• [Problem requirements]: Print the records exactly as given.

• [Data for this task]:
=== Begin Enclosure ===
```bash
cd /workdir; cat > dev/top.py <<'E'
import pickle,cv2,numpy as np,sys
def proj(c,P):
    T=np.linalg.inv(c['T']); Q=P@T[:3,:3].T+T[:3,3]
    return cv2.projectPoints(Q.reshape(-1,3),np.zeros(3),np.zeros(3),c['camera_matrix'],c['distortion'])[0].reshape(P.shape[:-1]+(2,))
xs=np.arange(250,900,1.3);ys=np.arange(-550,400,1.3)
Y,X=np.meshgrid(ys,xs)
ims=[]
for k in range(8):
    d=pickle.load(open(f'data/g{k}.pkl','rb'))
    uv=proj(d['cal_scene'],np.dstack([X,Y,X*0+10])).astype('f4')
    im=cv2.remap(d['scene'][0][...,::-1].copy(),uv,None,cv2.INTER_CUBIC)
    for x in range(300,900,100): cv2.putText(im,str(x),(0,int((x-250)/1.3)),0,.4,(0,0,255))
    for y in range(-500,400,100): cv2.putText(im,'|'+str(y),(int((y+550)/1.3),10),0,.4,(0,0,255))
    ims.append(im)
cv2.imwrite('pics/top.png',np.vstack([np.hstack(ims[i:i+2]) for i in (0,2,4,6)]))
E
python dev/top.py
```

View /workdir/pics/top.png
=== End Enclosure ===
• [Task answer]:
```bash
cd /workdir; cat > dev/top.py <<'E'
import pickle,cv2,numpy as np,sys
def proj(c,P):
    T=np.linalg.inv(c['T']); Q=P@T[:3,:3].T+T[:3,3]
    return cv2.projectPoints(Q.reshape(-1,3),np.zeros(3),np.zeros(3),c['camera_matrix'],c['distortion'])[0].reshape(P.shape[:-1]+(2,))
xs=np.arange(250,900,1.3);ys=np.arange(-550,400,1.3)
Y,X=np.meshgrid(ys,xs)
ims=[]
for k in range(8):
    d=pickle.load(open(f'data/g{k}.pkl','rb'))
    uv=proj(d['cal_scene'],np.dstack([X,Y,X*0+10])).astype('f4')
    im=cv2.remap(d['scene'][0][...,::-1].copy(),uv,None,cv2.INTER_CUBIC)
    for x in range(300,900,100): cv2.putText(im,str(x),(0,int((x-250)/1.3)),0,.4,(0,0,255))
    for y in range(-500,400,100): cv2.putText(im,'|'+str(y),(int((y+550)/1.3),10),0,.4,(0,0,255))
    ims.append(im)
cv2.imwrite('pics/top.png',np.vstack([np.hstack(ims[i:i+2]) for i in (0,2,4,6)]))
E
python dev/top.py
```

View /workdir/pics/top.png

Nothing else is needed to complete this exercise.